1WITH toDate(now('UTC')) AS curr_day
2 SELECT
3 t.pair AS pair,
4 argMaxMerge(t.last_price_state) AS last,
5 argMinMerge(t.open_price_state) AS open,
6 argMaxMerge(q.bid_state) AS bid,
7 argMaxMerge(q.ask_state) AS ask,
8 round(((last - open) / open) * 100, 2) AS change,
9 sumMerge(t.volume_state) AS volume,
10 toUnixTimestamp64Milli(now64()) -
11 greatest(maxMerge(t.latest_t_state), maxMerge(q.latest_t_state)) AS last_update
12 FROM stockhouse.agg_crypto_trades_daily AS t
13 LEFT JOIN stockhouse.agg_crypto_quotes_daily AS q
14 USING (event_date, pair)
15 WHERE event_date = curr_day
16 AND pair in ('BTC-USD','ETH-USD','XRP-USD','ZEC-USD','ALEO-USD','SOL-USD','DASH-USD','SUI-USD','ICP-USD','NEAR-USD','TAO-USD','DOGE-USD','HBAR-USD','LINK-USD','ZK-USD','LTC-USD','XLM-USD','ADA-USD','ZEN-USD','ALCX-USD','APT-USD','USDT-USD','SEI-USD','SYRUP-USD','ONDO-USD','AERO-USD','DOT-USD','USDC-USD','XTZ-USD','MINA-USD','FIL-USD','AAVE-USD')
17 GROUP BY pair
18 ORDER BY pair ASC
The pattern raw data → aggregated → visualization is a standard way to balance flexibility and speed in ClickHouse.
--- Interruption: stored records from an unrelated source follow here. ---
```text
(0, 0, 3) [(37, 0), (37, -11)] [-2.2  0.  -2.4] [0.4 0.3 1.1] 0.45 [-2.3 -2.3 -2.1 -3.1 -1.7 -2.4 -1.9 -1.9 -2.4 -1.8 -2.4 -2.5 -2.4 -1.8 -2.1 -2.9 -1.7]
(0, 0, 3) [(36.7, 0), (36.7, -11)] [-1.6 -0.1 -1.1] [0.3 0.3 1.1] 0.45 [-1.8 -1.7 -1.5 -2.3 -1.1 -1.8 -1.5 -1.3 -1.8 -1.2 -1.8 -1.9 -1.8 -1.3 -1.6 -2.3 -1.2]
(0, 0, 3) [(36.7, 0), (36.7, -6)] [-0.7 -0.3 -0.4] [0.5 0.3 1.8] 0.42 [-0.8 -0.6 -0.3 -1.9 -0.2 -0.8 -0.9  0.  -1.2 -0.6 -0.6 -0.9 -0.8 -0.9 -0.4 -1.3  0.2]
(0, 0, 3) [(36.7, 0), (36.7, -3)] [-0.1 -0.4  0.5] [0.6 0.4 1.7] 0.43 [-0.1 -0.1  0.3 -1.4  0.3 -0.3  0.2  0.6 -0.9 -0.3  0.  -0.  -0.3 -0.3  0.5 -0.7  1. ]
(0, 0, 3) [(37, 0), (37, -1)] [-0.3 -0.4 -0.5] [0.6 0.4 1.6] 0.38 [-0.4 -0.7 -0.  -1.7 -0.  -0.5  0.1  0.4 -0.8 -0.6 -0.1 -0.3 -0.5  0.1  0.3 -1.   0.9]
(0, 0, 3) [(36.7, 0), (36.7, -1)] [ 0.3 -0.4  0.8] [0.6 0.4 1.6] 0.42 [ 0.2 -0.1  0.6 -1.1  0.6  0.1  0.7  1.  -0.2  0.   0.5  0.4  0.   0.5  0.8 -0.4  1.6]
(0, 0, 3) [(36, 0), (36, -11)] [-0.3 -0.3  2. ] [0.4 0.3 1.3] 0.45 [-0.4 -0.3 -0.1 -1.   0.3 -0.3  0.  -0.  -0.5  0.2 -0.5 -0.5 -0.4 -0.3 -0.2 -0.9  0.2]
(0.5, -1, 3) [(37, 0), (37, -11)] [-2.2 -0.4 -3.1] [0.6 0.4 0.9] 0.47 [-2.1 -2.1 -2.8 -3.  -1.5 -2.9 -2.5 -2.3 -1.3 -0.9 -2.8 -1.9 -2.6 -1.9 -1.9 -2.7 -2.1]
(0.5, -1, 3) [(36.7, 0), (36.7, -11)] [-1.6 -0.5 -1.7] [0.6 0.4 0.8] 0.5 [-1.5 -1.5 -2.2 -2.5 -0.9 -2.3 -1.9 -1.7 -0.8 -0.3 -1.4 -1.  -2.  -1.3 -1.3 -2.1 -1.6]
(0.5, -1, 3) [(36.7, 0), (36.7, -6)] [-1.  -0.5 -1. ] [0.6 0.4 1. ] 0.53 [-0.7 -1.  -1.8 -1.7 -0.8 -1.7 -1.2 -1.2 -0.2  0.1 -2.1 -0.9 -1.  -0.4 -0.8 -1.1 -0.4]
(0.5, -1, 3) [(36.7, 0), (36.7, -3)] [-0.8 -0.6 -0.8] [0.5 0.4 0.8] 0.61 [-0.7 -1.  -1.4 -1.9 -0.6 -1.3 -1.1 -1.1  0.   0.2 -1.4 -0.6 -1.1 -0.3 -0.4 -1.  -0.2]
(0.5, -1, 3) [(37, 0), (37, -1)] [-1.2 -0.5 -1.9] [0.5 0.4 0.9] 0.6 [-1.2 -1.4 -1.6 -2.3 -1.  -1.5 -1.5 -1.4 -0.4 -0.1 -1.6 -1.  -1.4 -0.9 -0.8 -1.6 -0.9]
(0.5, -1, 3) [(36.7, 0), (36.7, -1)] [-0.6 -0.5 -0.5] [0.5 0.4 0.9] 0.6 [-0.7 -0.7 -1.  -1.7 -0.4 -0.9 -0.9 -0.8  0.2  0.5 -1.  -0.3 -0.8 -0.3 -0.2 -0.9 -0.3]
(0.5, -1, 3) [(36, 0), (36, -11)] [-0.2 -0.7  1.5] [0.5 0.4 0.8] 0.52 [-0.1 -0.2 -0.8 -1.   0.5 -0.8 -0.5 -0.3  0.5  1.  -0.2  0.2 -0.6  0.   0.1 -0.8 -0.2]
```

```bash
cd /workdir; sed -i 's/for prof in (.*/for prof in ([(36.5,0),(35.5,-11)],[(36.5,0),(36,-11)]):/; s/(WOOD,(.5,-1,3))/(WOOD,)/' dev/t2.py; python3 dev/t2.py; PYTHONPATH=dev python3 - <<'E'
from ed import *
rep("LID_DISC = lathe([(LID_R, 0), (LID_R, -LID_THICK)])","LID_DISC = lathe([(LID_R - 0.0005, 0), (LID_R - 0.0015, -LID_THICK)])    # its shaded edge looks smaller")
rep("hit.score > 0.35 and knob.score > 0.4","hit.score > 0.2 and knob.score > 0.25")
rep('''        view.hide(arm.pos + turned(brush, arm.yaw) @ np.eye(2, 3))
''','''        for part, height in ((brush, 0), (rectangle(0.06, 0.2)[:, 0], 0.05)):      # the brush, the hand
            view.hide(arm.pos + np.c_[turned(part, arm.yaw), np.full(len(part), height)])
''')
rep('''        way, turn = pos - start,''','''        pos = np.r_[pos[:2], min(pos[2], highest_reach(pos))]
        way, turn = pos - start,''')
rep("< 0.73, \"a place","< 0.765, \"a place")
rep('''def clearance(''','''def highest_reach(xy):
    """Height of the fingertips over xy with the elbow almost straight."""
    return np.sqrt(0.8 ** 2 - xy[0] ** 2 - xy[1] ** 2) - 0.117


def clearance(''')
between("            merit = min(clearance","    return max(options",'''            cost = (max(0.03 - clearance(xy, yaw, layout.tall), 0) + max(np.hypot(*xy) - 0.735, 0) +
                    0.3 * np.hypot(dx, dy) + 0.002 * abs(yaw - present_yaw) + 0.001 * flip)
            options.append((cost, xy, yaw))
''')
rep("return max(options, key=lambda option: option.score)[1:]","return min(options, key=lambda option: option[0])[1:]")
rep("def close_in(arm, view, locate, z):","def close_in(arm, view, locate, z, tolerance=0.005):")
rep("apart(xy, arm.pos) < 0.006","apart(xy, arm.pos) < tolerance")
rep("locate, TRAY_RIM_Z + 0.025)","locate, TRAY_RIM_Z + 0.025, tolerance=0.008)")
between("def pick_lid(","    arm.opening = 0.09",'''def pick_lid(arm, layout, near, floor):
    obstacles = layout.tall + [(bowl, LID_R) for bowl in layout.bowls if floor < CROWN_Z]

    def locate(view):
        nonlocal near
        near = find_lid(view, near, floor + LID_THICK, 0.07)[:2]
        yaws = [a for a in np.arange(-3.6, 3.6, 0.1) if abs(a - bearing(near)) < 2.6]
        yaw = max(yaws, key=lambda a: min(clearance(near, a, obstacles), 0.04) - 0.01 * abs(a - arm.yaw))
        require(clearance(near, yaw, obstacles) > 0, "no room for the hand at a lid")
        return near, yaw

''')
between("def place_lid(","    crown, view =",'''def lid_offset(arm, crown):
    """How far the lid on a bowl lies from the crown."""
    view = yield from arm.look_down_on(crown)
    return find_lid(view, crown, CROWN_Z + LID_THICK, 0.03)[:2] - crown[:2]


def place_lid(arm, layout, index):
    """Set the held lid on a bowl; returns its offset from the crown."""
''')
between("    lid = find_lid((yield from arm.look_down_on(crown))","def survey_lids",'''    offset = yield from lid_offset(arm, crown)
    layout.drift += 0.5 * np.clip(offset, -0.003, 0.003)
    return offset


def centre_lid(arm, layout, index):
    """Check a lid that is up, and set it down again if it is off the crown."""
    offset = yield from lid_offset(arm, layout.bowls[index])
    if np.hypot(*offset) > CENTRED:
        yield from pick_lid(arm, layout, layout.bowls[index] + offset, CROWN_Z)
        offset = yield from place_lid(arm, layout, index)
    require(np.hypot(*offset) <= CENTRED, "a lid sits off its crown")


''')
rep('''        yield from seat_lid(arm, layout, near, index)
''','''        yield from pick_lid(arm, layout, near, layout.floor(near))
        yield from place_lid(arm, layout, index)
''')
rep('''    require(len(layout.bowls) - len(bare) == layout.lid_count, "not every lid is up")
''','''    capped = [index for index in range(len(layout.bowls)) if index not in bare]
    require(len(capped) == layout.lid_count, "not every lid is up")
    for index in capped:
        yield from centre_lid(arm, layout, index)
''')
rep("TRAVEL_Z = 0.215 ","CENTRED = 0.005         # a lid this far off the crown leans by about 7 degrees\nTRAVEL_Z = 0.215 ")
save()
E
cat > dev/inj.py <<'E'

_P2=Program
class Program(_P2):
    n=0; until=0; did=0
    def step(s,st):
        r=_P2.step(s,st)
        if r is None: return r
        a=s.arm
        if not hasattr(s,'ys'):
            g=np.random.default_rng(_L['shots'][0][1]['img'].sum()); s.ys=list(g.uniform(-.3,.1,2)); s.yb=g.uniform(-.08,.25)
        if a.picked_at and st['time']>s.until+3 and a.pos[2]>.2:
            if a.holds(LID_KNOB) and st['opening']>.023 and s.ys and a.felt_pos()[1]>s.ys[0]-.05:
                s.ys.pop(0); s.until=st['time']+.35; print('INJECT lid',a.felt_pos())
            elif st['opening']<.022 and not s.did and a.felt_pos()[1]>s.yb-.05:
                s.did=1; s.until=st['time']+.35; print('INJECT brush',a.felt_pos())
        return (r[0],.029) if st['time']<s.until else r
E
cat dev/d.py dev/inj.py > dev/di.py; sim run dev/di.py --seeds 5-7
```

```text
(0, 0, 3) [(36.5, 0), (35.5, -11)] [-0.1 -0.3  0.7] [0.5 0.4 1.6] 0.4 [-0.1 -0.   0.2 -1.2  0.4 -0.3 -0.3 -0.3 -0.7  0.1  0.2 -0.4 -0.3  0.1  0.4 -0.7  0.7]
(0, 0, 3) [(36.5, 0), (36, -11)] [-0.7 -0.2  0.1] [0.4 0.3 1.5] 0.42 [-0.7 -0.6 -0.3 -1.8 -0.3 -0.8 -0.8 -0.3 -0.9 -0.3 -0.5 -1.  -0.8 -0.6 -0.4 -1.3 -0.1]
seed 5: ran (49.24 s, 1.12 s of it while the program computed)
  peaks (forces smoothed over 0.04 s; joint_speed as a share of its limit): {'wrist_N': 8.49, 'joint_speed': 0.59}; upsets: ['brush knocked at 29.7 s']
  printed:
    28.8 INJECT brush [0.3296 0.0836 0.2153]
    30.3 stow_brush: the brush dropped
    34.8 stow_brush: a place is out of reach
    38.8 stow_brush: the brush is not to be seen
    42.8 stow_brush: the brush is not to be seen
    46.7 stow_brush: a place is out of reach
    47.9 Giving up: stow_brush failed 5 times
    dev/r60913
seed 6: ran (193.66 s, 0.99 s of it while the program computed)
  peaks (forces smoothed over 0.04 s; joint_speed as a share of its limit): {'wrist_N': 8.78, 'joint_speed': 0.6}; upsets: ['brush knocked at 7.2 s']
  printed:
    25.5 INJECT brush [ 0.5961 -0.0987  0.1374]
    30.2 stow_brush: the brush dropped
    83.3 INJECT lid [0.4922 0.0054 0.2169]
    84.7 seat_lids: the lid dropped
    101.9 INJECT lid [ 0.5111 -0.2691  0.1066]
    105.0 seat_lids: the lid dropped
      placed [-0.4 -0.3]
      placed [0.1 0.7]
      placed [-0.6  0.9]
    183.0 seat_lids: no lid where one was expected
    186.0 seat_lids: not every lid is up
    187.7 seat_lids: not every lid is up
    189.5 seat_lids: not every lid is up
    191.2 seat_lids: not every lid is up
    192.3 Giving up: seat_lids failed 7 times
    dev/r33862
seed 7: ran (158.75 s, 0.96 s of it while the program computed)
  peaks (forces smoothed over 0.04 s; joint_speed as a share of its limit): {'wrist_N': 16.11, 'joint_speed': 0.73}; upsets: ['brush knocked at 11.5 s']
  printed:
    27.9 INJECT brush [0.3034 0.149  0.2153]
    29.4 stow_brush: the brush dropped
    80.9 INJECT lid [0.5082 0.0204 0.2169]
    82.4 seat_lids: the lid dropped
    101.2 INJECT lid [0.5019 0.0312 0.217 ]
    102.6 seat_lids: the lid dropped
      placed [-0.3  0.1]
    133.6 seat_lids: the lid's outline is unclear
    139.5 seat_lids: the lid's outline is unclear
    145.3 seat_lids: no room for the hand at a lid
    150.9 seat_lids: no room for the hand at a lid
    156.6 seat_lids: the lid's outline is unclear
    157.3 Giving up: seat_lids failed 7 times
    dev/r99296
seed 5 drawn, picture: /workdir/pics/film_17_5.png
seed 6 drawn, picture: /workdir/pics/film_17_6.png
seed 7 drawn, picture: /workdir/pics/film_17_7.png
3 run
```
The raw data remains available for historical or analytical queries, while the pre-aggregated tables keep the live UI fast.
Putting it all together #
Here's how it flows:
- Massive streams live market data over WebSocket.
- The Go ingester parses and inserts events into ClickHouse via the native interface.
- Materialized views aggregate data in real time.
The Node.js backend serves fast queries through pooled connections. - The Vue + Perspective frontend visualizes updates within milliseconds.
The result is a responsive dashboard that stays current with live market activity.
Try it yourself #
You can explore the running demo at stockhouse.clickhouse.com or deploy it locally using the setup instructions in the GitHub repository.
All you need is Node.js, Docker, and a Massive API key to start streaming live data into your own ClickHouse instance. Massive has a free tier for basic use and paid plans that include unlimited API calls and full real-time data access.
StockHouse raw data is also available on our SQL playground if you want to explore it using SQL.
Final thoughts #
StockHouse isn't just a demo; it's a reference architecture for anyone building real-time analytics systems.
By combining a streaming data source (Massive), a fast analytical database (ClickHouse), and a high-performance visualization layer (Perspective), you can handle massive event streams and deliver insights instantly.
Whether you're tracking financial markets, monitoring infrastructure metrics, or analyzing sensor data, the same principles apply: ingest fast, store efficiently, and query faster.